Women throughout history have changed the world with their strength, intelligence and determination to create a better future. This International Women’s Day, Ancestry is encouraging Canadians to seek inspiration from the achievements of women in their family history – particularly given that people are more likely to find inspiration from female family members (30%) than friends (20%), athletes (18%), or colleagues (11%).

Canadians want to know more about their own legacy with most (68%) in agreement that knowing more about the challenges and achievements of the women in their family history would be inspiring and empowering. Yet only 15% of respondents said they were very familiar with the women in their family history.

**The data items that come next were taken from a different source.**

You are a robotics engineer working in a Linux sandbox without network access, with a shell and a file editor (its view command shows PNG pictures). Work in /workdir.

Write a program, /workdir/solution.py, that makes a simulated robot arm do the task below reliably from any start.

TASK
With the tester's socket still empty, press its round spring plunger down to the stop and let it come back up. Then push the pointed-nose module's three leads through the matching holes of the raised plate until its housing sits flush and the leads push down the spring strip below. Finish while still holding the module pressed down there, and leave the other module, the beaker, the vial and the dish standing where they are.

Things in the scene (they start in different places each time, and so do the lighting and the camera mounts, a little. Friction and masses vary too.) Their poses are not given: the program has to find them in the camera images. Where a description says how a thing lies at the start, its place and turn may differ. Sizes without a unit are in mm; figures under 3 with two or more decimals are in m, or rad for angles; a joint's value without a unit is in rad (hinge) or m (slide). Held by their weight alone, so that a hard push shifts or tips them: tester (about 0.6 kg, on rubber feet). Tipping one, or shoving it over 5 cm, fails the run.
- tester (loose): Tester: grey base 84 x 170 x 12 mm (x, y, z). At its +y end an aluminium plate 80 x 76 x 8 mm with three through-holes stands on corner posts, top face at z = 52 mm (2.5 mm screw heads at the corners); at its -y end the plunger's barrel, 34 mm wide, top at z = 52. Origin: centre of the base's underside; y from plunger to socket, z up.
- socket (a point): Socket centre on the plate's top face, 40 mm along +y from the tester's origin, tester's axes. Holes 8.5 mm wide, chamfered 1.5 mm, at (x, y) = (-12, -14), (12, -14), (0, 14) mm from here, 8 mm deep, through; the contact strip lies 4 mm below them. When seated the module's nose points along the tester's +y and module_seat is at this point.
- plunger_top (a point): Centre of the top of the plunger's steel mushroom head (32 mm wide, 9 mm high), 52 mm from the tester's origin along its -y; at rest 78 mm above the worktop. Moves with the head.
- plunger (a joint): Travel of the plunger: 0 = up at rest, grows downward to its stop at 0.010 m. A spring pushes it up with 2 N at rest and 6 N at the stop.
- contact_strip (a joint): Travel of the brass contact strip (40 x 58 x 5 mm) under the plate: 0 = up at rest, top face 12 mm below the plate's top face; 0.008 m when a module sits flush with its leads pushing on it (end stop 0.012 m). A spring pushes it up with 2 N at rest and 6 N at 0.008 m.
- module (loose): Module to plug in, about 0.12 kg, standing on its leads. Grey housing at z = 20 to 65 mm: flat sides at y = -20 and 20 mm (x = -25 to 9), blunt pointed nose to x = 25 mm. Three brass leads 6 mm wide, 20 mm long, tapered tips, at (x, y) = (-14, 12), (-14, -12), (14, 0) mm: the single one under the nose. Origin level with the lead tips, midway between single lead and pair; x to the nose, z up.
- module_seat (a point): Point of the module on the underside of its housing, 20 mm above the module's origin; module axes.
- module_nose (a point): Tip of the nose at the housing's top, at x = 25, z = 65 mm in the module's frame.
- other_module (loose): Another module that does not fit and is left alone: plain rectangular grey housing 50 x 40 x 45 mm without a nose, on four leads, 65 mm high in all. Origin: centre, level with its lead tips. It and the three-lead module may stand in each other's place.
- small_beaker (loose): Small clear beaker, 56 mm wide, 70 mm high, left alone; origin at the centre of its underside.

Indeed, Canadians are more aware of the achievements of Canadian women from history than those of the women in their own family:

  • 44% know the story of Laura Secord who warned the British of a surprise attack by the Americans in the War of 1812,
  • 40% know that Viola Desmond is featured on the $10 bill,
  • A similar proportion (37%) are aware that Roberta Bondar was Canada’s first female astronaut.

By comparison, whilst half of those surveyed (49%) believe that the women in their family history have made an impact on women’s rights and equality, the majority (70%) are not aware of any stories from these women regarding the achievements they reached or challenges they overcame.

Interestingly, when it comes to the achievements of current female Canadian celebrities, less than a third (29%) claim to be able to name two books by Margaret Atwood and only one in ten (11%) know the name of Canadian YouTube sensation Lilly Singh’s new late-night show – A Little Late with Lilly Singh.

The poll also showed a third (33%) of those surveyed know their grandmother’s birthday and 14% know how many siblings their great-grandmother had.

Lesley Anderson, family historian for Ancestry said, “We know that Canadians are eager to learn more about the women in their family tree so this year, to mark International Women’s Day, we are encouraging everyone to discover more about these women and draw upon their legacy as a source of inspiration and empowerment. Whether they changed the world, changed a community, or simply changed a life, these women and their incredible stories are worth honouring and celebrating this International Women’s Day.”

Dunnville, Ontario resident Chris McEvoy wanted to learn more about his family history and after conducting research and building his family tree he discovered a familiar name — Secord. He then learned that his 6th great-grandmother, Mary Secord was an aunt to the famous Laura Secord.

Mr. McEvoy said, “I was amazed to discover through building my family tree that I was connected to Laura Secord who is such an inspiring historical figure in Canada,” said Chris. “But what was even more fascinating to me was learning about my 6th great-grandmother Mary. Her story is one of courage and resilience. She survived three husbands, two wars, a hard and long journey from the US to Canada, a refugee camp, and then went on to live to 106.”

Ms. Anderson encourages people to explore the stories about the women in their family.

She said, “To get started, ask your oldest living relative about the women in your family tree, get as much information as you can – birth, marriage and death dates and places, and occupations. Listen to their stories, take notes, and then head onto Ancestry.ca to build a family tree and learn more about their story from the historic records available.”

As we unite this International Women’s Day to support a gender equal world, Ancestry is encouraging Canadians to reflect on the collective achievements of the women that came before us. We all have these stories of incredible women in our family trees — they’re just waiting to be discovered. 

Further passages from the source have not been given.